When he got to his front door, twelve steps up from the street, Treya was there holding it open for him. Two-and-a-half-year-old Rachel, awake way past her bedtime and finally seeing her father, broke from around Treya's legs and threw herself headlong at him. "Daddy, Daddy, Daddy, Daddy!" Catching her up, he gathered her in, smothering her with kisses while she squealed with delight. With a last kiss he pulled her close, then caught something in his wife's eye.

"Rita tells me you and she were talking about women's things. Does that have to do with your maybe good news?" Treya kissed him hello, quickly, on his cheek, then turned away and stepped back to let the two of them in. "Have you been crying?"

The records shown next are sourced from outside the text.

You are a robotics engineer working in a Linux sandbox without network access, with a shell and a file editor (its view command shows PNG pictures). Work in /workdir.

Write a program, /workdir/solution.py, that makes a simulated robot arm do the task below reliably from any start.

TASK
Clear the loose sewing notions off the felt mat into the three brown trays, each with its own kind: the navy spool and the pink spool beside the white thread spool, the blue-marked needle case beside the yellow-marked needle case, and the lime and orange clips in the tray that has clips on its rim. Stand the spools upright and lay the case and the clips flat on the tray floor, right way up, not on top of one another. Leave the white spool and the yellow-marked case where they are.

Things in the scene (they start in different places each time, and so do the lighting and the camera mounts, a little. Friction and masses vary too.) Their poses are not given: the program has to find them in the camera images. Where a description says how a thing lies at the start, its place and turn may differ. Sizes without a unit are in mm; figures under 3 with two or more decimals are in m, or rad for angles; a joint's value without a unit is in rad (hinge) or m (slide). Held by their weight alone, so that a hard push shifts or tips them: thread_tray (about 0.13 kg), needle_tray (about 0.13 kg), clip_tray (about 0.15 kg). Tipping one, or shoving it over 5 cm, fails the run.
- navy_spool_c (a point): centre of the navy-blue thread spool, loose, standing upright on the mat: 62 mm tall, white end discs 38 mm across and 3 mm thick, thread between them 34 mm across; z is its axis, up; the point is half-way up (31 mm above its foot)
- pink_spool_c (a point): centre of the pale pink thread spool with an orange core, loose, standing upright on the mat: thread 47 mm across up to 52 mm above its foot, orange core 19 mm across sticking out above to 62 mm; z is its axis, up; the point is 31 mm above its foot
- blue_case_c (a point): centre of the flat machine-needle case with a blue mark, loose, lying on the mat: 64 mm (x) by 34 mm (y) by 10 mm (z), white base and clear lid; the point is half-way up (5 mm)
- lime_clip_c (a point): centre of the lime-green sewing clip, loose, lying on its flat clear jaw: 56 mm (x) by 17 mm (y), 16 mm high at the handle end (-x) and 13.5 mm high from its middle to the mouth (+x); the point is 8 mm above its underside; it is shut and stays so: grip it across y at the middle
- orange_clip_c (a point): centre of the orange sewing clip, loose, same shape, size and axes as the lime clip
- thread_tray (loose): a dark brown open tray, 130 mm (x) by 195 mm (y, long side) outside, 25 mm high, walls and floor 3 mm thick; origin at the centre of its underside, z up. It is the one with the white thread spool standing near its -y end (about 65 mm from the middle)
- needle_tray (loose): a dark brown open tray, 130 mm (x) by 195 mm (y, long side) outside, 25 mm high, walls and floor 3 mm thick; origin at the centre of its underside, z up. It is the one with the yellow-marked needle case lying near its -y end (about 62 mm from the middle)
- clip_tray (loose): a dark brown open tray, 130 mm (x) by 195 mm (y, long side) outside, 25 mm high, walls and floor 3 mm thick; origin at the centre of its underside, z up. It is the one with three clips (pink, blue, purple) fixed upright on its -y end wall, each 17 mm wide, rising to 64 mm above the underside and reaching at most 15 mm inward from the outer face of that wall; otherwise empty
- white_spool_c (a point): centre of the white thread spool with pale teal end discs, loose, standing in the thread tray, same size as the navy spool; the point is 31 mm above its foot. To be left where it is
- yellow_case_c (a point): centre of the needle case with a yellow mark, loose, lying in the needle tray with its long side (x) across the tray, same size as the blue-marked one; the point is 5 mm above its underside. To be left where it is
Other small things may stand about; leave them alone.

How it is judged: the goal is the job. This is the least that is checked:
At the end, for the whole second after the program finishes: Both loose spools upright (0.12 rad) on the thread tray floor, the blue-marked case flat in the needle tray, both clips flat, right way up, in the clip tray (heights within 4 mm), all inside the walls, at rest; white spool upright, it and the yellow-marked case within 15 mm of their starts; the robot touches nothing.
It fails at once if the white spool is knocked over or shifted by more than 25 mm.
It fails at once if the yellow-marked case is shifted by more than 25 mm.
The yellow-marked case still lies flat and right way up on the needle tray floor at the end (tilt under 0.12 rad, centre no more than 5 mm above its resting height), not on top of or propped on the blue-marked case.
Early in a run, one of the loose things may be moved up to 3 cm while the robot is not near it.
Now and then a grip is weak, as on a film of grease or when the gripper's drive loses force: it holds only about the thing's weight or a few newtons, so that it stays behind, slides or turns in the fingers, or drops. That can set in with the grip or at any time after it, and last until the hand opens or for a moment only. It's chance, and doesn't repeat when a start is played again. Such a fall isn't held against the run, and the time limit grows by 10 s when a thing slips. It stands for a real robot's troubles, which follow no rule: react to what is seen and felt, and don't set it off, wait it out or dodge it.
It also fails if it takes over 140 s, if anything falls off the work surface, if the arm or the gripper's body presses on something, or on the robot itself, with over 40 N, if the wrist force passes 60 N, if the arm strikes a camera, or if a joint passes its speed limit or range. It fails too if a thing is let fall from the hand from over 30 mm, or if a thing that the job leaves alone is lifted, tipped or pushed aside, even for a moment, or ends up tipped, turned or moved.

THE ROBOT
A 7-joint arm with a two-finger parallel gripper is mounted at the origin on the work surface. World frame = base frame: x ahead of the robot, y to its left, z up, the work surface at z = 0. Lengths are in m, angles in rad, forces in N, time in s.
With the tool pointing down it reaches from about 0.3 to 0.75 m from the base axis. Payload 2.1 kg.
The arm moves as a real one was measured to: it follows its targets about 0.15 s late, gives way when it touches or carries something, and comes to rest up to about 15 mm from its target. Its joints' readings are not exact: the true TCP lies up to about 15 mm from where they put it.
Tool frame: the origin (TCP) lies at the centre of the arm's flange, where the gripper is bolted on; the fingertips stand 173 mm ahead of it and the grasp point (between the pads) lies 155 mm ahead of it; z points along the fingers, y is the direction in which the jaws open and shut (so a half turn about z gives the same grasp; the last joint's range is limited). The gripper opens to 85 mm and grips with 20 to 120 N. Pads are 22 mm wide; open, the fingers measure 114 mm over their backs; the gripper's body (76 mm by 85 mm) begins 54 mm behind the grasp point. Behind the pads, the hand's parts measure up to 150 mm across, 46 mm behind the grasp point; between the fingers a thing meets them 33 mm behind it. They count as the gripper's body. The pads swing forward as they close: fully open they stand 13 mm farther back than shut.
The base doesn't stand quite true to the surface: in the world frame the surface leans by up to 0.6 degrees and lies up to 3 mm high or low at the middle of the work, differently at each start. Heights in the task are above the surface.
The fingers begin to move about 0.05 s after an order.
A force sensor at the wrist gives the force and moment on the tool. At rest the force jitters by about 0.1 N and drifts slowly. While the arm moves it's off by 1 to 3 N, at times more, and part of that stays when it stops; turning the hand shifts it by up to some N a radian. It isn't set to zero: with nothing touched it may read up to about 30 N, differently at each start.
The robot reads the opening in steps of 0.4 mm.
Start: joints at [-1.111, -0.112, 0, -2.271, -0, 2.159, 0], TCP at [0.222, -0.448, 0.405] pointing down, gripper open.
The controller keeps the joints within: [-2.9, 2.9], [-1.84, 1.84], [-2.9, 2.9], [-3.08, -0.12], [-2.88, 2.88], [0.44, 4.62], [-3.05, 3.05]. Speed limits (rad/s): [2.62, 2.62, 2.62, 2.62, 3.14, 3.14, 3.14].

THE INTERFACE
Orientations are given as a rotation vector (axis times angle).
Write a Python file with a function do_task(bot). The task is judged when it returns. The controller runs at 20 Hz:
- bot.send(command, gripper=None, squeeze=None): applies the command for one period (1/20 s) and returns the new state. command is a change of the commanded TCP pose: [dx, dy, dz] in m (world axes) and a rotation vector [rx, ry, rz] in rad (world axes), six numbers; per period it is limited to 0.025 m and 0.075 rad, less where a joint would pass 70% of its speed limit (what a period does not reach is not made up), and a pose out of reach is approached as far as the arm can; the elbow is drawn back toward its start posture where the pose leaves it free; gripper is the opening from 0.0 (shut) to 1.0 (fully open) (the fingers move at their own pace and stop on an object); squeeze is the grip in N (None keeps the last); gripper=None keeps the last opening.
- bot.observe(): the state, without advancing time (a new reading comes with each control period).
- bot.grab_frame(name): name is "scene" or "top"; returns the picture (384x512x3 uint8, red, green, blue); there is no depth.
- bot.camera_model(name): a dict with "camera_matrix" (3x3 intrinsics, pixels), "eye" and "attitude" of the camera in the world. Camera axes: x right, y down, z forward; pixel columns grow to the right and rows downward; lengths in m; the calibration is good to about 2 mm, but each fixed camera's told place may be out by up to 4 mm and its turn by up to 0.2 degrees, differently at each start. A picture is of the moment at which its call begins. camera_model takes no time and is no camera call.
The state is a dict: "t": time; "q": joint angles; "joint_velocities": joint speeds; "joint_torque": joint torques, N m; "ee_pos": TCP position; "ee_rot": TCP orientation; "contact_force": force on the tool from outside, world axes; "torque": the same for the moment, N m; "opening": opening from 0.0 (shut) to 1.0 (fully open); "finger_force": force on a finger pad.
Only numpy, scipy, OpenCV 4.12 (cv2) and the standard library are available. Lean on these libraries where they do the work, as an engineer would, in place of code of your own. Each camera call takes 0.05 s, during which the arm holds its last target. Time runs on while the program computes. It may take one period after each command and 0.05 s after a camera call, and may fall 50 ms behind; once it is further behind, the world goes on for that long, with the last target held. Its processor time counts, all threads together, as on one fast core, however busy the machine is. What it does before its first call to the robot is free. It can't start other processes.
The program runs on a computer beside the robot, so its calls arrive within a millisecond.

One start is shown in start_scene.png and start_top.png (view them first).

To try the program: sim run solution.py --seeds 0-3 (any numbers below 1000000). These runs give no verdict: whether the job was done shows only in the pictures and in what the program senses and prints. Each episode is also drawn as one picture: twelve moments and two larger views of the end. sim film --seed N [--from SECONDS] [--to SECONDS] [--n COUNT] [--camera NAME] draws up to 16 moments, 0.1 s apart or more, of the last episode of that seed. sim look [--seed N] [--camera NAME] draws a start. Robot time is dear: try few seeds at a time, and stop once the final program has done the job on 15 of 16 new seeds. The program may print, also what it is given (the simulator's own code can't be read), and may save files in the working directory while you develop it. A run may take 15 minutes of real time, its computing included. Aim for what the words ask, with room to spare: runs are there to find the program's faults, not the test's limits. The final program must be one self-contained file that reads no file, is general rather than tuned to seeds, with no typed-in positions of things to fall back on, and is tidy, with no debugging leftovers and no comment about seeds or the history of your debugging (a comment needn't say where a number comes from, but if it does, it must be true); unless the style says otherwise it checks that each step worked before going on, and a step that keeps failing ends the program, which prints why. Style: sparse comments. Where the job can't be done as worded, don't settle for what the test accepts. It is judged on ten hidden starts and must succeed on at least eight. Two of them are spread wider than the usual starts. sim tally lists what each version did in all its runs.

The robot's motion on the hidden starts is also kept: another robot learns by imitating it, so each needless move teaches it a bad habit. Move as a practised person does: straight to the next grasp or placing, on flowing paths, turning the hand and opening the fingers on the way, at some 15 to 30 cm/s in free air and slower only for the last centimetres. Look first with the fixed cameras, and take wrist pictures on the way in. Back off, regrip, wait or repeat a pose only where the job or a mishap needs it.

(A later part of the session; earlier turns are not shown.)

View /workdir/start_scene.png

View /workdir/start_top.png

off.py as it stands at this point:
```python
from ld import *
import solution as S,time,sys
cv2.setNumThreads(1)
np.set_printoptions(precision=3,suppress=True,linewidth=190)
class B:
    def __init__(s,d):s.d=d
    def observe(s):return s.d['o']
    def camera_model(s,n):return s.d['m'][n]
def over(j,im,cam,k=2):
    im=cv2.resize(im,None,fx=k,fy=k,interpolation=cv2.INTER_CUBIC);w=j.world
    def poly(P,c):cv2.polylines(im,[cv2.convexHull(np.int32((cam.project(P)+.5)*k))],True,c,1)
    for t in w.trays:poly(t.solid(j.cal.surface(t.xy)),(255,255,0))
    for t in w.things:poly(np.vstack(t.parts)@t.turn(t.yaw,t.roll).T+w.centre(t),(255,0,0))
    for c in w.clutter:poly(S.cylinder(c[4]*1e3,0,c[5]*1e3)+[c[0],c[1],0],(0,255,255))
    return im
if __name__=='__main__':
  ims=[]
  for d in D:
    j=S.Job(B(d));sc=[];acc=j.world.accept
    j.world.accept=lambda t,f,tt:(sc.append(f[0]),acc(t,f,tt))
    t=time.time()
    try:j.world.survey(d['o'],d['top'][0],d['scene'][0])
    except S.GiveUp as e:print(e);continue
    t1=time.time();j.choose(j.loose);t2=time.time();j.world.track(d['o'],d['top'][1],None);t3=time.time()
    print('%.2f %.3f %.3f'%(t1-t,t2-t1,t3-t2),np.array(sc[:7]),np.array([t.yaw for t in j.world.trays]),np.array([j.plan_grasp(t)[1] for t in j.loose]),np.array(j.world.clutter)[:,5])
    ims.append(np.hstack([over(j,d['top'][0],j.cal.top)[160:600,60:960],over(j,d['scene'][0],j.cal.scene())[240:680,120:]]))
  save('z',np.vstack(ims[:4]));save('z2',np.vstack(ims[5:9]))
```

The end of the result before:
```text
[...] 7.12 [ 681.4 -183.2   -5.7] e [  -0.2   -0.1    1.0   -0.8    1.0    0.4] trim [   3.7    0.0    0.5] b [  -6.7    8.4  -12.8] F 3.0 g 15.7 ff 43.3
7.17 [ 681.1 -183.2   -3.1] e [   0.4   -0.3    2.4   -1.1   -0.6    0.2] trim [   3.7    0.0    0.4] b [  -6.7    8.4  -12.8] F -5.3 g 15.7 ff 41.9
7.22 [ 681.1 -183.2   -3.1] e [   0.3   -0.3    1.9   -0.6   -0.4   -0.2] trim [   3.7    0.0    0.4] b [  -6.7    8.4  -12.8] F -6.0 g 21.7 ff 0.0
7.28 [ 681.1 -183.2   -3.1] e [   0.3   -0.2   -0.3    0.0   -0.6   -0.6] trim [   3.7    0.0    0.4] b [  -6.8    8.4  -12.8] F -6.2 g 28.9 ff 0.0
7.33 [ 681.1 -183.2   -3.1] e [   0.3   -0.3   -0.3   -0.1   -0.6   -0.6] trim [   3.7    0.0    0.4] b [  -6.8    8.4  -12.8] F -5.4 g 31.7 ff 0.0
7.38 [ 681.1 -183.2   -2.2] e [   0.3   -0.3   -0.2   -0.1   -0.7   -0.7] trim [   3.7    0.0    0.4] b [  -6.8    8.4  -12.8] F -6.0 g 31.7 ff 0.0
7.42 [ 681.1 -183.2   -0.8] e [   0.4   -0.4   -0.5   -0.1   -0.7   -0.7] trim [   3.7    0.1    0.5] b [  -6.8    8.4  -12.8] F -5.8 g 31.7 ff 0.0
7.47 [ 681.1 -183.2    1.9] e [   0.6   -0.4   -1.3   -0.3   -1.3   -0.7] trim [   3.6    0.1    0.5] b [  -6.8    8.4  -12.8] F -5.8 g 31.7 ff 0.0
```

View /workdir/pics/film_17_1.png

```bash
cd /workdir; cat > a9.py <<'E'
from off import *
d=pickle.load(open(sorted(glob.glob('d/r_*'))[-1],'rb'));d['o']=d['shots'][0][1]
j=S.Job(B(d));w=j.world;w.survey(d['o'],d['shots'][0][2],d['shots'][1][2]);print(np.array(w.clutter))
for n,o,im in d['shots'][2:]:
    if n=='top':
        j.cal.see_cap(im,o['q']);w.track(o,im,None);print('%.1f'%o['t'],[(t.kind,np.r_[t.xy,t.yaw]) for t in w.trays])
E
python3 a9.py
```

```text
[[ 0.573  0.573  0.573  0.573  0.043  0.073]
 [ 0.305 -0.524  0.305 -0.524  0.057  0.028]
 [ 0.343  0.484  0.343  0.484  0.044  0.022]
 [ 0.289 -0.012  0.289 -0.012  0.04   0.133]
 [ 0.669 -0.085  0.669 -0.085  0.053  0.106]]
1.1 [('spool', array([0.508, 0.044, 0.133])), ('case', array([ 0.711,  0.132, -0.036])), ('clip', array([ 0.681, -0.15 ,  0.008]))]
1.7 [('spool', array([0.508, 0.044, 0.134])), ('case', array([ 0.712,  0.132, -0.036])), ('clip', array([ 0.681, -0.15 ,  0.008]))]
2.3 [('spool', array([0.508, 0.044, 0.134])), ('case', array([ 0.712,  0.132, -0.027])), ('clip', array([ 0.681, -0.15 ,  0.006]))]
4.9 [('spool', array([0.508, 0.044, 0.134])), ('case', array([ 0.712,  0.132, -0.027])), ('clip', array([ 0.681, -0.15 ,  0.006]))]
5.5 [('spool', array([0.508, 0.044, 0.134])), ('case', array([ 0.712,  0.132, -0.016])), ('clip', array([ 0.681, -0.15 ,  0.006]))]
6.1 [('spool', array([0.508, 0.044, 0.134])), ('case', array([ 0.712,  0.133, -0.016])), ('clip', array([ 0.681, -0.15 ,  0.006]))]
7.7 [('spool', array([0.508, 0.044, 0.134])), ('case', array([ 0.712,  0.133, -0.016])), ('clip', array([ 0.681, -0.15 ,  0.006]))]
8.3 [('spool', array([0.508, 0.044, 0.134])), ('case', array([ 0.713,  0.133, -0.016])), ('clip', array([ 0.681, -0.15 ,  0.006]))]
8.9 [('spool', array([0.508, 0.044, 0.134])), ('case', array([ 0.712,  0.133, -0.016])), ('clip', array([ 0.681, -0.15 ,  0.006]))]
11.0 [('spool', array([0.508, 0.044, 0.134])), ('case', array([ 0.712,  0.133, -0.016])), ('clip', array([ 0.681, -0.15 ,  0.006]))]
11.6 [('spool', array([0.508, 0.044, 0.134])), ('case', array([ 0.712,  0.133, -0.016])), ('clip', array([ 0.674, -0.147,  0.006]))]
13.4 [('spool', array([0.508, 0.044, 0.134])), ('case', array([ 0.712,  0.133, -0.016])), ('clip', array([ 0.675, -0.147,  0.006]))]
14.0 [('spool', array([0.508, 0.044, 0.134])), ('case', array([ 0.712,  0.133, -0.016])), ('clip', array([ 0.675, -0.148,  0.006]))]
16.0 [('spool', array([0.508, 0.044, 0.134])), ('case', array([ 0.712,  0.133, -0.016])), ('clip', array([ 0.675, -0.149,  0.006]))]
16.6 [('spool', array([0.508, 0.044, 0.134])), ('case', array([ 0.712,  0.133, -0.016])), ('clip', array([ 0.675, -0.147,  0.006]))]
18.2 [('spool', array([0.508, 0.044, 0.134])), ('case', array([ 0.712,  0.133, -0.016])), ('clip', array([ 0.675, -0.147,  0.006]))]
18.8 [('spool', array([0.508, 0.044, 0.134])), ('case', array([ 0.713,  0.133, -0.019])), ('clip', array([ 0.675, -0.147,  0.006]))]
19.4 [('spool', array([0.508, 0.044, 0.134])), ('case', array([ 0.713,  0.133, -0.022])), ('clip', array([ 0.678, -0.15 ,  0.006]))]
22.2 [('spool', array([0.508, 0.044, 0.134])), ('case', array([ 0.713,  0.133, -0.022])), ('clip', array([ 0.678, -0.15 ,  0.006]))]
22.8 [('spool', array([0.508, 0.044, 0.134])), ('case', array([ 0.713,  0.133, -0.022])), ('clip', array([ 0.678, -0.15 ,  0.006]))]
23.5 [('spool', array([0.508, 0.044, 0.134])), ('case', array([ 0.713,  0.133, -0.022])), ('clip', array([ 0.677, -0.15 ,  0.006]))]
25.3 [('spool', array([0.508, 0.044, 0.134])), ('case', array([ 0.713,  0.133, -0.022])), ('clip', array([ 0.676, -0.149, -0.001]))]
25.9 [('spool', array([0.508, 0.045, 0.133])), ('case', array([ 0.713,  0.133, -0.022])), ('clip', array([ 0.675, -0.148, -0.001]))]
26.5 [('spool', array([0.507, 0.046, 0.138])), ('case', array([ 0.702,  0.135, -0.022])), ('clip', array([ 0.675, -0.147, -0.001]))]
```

She kept herself turned away, shook her head no. But too fast. And she started walking toward the kitchen. Still carrying Rachel, Glitsky followed. "Trey?"

"I'm just emotional," she said. "About this possibly good news, which I so hope it is." She squared her shoulders, took a deep breath and turned to face him. "It looks like we're going to have another baby." She waited, breathless for a minute, then unloosed a torrent. "Are you okay with that? Please say you are. I know we never talked about it specifically, I mean whether we were actually trying. And I just found out this morning. I've been wanting to tell you all day, but didn't just want to leave a message, and then when you didn't call me even once during the day or come home, I thought the mayor must have done something awful, and I didn't want to bother you by calling at work if you had some crisis, but then it got so late…"

Glitsky closed the distance between them and put his free arm around her.

"Sandwich hug!" Rachel, in heaven between them.

"Sandwich hug," Treya repeated to her daughter, kissing her. Then she looked up at her husband through a film of tears. "Okay? It's okay, isn't it?"

"More than okay," he said. "Unalloyed."

6

The next morning, Friday, Dismas Hardy made it downstairs at a few minutes past seven. Breakfast noises emanated from the dining room, but he walked directly across the kitchen first, to the coffeepot where he poured himself a cup. Turning right into the family room, toward the back of the house, he tapped the glass of his tropical fish tank and poured some food into it. All his dozen little fishies seemed to be in good health as they rocketed to the surface, the tank was algae-free, the pump gurgled with a quiet efficiency.

"You love those guys, don't you?" His wife, Frannie, stood in the doorway.

"Love might be a little strong, being reserved only for my mate." He crossed over and kissed her good morning. "That would be you, the mate."

"Loves wife more than goldfish," she said. "And people say the romance goes."

"Never with us. Except they're not goldfish, not at forty to sixty bucks a pop."

"Sixty dollars? And they weigh, what, one ounce?"

"That would be one of the big ones."

Frannie stared into the tank for a minute. "I'll never complain about the price of salmon again. Speaking of which, are you eating breakfast this morning? Because if you are, you'd better get in there. The lox is almost gone."

In ten seconds he was standing, glaring down at the dining room table. Both of his children were engrossed in their morning newspaper-Vincent on the comics, Rebecca with the rest of the "Datebook" section. A toasted half bagel rested in front of his regular chair at the head of the table, but there was no sign of any lox, although two small empty plates held traces of cream cheese and crumbs.

"Vincent," Frannie didn't wait to analyze, "didn't I ask you to save some lox for your father?"

The boy looked up in total affront, hands to his chest, all outraged innocence. "Hey, it's not me. I did." He pointed across the table. "Talk to her."

The Beck was a step ahead of her mother. "I didn't hear you say that." She turned to her father. "I would have, Dad-you know I would."

But Hardy didn't get a chance to answer her. This, evidently, hadn't been the first moment of friction between the women in the house this morning, and Fran-nie's frustration now boiled over a bit. "You were sitting right where you are now when I said it," she said. "How could you not have heard me?"

"I thought you were talking to Vincent."

"So you turned your hearing aid off? Was that it? You know I was talking to both of you."

"Okay, but I just didn't hear you. I didn't think you were talking to me, okay?"